Sunday, February 10, 2008

This Weekend's News

Strong showing for Obama yesterday in Washington, Nebraska, and Louisiana. His folks are hoping to edge out a win in Maine (a typically strong state for Hillary) to make the weekend a sweep.

Polls from Virginia and Maryland show Obama with 15 and 20 point leads, suggesting something miraculous (perhaps more tears) will have to emerge from the Clinton campaign to stem the tide going into "Chesapeake" or "Potomac" Tuesday on the 12th. Pundits have tended to assume Obama will clean up in the District of Columbia.

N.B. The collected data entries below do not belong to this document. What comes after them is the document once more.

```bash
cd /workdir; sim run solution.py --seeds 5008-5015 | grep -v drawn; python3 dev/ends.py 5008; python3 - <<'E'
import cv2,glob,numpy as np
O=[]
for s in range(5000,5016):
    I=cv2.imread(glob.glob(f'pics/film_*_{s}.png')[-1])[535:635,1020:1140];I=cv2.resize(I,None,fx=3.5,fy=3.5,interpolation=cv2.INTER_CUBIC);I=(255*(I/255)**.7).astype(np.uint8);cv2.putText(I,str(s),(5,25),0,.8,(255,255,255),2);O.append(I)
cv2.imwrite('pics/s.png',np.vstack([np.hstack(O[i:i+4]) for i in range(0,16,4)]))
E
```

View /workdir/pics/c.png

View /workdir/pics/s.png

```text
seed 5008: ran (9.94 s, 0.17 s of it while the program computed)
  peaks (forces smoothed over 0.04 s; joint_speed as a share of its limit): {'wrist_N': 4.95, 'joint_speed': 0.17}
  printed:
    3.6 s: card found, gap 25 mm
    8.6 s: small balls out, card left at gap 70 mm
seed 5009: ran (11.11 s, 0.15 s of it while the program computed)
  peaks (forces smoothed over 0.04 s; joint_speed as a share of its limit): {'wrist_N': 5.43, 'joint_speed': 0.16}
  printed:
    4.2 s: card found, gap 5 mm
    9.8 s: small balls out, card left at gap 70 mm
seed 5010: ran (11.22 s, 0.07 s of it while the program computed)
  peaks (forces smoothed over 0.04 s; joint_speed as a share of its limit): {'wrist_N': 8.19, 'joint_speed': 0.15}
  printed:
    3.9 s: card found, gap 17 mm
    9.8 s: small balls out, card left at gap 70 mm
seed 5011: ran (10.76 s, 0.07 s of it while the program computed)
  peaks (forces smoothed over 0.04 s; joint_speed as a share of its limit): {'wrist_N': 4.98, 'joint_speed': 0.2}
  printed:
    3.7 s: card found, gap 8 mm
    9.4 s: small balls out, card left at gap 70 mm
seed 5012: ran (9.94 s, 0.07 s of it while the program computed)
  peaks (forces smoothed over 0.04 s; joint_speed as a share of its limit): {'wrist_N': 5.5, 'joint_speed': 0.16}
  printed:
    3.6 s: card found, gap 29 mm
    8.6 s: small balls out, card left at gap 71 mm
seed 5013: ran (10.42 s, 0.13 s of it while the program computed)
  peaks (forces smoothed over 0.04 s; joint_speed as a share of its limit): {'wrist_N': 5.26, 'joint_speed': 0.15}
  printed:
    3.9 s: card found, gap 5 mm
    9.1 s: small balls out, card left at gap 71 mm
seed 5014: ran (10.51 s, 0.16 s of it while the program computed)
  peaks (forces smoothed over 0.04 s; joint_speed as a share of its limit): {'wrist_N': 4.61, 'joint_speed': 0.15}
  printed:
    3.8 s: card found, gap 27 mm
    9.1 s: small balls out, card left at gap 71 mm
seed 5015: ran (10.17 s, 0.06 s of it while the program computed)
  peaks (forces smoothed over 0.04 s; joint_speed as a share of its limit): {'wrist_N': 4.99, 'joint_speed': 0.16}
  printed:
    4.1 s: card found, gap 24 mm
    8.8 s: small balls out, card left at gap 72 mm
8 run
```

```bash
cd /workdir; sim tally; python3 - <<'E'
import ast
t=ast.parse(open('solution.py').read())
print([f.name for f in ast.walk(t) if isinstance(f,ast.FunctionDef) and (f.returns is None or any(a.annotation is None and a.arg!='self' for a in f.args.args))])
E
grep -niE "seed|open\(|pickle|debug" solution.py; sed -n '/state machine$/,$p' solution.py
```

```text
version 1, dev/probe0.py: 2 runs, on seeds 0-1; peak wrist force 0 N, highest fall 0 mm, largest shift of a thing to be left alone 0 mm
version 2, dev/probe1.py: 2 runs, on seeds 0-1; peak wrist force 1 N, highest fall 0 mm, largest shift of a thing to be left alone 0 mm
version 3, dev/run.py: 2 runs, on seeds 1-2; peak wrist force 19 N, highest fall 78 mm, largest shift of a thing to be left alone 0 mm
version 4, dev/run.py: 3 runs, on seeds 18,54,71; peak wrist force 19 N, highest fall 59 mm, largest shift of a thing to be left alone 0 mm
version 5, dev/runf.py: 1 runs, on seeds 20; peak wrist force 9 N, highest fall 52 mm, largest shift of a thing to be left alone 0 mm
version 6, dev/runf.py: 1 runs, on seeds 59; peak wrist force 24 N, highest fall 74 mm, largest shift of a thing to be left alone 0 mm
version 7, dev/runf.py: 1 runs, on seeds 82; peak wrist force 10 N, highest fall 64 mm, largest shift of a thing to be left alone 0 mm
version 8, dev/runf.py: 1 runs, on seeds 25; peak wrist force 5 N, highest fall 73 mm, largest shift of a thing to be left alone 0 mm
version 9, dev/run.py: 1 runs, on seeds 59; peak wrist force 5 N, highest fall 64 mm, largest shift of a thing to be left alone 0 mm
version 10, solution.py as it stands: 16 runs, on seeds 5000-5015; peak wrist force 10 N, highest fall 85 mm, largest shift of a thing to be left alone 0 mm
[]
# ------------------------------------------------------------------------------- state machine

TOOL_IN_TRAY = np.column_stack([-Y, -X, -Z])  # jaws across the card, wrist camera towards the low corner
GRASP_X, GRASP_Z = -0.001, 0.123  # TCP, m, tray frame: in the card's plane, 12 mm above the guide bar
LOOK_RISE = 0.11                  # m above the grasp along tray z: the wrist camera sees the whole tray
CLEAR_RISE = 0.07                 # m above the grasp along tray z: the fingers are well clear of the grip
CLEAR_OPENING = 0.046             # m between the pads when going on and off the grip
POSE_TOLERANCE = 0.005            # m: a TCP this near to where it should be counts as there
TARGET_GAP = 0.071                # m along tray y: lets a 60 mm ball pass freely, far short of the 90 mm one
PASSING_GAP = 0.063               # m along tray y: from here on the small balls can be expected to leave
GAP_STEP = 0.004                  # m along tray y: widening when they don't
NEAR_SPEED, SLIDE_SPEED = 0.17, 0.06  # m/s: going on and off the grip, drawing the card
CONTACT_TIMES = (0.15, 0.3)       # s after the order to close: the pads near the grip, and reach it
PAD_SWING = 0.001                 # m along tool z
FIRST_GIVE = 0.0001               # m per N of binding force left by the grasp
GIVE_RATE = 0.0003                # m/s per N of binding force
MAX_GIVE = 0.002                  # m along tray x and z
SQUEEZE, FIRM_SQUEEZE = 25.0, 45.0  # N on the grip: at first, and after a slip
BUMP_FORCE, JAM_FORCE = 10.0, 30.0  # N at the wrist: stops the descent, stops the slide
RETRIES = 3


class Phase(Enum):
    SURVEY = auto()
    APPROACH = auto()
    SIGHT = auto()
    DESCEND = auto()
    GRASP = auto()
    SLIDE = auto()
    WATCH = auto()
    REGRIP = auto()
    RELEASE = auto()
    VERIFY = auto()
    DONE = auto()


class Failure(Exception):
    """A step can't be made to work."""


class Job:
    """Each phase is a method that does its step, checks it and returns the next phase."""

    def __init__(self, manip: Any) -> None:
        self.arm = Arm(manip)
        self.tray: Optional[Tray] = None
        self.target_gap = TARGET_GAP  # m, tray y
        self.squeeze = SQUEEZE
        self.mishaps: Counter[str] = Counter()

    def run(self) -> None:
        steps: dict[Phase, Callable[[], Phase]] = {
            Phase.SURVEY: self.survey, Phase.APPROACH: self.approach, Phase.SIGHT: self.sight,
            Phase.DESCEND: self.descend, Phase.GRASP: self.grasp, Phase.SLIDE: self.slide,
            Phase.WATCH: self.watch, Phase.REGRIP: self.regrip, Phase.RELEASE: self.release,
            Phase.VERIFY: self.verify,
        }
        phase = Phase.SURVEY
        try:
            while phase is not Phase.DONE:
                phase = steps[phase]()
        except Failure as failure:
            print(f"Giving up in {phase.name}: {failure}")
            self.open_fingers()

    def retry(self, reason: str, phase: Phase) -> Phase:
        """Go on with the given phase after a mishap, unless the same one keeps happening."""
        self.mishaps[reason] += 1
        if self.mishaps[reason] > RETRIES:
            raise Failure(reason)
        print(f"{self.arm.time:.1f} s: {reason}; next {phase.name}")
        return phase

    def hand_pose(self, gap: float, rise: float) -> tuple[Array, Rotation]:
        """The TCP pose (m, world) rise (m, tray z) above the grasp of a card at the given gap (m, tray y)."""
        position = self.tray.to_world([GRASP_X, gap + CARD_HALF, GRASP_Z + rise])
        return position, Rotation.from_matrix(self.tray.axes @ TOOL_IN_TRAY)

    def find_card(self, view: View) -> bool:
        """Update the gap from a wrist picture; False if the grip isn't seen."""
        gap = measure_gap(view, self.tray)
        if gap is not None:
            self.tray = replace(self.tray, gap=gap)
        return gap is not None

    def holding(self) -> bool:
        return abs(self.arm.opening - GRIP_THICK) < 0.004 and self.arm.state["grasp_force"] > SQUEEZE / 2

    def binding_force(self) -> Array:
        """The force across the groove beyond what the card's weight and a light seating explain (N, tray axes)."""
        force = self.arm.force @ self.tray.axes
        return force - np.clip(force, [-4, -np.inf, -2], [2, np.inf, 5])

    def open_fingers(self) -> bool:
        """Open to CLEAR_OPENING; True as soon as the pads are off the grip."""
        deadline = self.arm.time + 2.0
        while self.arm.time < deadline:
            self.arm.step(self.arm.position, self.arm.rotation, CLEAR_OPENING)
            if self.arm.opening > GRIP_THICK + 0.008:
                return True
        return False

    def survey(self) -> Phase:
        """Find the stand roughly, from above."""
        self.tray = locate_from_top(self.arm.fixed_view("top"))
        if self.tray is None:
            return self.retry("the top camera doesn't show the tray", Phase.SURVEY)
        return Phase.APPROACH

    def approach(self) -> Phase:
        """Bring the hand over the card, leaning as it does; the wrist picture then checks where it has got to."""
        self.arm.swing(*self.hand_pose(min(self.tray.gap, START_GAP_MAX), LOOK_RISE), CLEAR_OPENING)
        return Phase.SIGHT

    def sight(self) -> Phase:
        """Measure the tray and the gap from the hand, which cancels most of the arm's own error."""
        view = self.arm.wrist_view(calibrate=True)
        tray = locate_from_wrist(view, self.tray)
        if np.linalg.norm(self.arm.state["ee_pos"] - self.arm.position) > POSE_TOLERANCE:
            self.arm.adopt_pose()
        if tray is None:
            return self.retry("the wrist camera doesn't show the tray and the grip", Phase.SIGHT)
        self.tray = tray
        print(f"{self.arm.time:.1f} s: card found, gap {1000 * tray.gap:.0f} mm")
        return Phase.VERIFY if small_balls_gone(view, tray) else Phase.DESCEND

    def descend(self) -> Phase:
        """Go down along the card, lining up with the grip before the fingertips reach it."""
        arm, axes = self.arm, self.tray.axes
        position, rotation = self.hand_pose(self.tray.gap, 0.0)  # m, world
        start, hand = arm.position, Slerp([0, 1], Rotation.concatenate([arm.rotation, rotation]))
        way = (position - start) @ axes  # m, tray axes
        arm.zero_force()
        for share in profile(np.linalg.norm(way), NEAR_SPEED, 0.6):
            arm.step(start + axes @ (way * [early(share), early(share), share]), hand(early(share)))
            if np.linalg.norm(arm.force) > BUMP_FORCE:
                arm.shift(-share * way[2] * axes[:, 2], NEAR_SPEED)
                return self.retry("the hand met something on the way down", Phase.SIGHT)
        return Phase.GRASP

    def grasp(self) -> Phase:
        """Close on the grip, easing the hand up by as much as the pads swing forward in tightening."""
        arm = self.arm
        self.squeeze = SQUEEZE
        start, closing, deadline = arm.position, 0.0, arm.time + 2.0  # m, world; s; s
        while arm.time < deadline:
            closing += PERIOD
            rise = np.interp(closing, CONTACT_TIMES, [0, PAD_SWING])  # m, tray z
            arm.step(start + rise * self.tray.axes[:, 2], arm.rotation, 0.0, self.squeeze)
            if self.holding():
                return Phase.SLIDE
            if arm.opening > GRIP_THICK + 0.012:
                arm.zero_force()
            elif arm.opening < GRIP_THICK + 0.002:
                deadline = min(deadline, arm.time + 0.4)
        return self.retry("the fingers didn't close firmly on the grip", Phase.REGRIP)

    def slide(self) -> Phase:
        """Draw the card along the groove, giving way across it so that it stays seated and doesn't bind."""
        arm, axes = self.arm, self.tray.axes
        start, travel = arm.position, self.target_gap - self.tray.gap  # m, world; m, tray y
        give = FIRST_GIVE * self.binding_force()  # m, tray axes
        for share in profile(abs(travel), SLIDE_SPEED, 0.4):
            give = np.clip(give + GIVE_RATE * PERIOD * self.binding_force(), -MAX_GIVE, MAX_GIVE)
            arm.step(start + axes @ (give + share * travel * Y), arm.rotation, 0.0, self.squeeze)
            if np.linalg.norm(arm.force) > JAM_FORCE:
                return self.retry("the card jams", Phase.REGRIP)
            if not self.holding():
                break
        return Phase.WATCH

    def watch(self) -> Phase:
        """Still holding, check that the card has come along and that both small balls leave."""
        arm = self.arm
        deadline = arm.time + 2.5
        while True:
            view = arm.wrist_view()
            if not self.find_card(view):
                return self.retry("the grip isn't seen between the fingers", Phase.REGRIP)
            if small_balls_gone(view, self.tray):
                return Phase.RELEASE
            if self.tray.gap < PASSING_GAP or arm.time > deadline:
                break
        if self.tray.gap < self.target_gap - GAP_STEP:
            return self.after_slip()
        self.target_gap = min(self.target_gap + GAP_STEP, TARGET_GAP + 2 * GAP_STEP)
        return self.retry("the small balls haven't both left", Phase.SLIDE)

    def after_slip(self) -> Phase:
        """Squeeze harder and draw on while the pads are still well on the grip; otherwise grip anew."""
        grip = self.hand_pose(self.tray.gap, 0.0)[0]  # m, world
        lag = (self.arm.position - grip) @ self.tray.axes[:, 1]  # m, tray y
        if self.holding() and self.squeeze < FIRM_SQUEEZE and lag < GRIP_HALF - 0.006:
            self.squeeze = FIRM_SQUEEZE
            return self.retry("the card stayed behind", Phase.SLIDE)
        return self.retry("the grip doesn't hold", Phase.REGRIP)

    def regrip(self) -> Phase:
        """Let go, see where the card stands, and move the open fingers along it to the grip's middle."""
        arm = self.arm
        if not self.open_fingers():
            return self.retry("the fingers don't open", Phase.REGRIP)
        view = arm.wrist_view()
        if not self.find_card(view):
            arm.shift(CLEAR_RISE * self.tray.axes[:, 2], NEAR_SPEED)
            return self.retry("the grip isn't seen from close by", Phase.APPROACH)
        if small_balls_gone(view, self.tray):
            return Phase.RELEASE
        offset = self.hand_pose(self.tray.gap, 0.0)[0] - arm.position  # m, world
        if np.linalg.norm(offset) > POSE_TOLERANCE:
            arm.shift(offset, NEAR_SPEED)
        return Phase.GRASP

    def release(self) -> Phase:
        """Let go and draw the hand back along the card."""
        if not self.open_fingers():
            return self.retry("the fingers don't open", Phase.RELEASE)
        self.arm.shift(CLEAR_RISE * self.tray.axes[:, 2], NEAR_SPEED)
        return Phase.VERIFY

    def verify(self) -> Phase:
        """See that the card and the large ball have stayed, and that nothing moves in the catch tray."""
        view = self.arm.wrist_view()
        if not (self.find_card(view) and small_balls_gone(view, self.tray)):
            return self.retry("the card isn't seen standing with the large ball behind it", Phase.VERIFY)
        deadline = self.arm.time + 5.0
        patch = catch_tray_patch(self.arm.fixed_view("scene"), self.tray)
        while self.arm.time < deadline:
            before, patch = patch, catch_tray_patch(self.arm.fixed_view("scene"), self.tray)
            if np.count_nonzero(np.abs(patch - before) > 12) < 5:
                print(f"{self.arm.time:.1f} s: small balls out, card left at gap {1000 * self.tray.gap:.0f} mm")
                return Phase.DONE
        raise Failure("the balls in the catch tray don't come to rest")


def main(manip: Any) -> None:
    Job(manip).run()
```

Assuming all of this happens, Ben Smith at Politico and others have begun speculating Obama might generate a substantial lead in delegates and momentum and be able to end this thing in early March. I am less convinced that a tidal wave like that will break out, but if it does, it might mean the Democratic Party can start organizing and coalescing by May or even April. What we do not want is to have McCain slowly building up his organization (and helplessly trying to hate abortion more or be less sane to appease his base) as Democrats fight this out through the summer.

Hillary has surprised everyone by raising $10 million from over 100,000 donors over the last week. This is impressive (though probably not as high as what Obama has brought in). It is perhaps in defiance of the conventional wisdom that she has amassed (seemingly overnight) a small-donor base. I would argue that this probably stemmed from the news she was broke and lending her campaign millions of her own dollars. Her grassroots folks (what few she has) probably assumed (and until now would have been correct) she had enough high-dollar donors to keep her machine going. Obama's small-dollar base will kick in more decisively over the next month or so, when her high-dollar donors will be useless and her campaign struggles to maintain a consistent donation plan from its small-donor supporters.

Maine's results come in this evening (voting ends by 6pm). Check The Page (Mark Halperin's great blog over at Time.com) for results.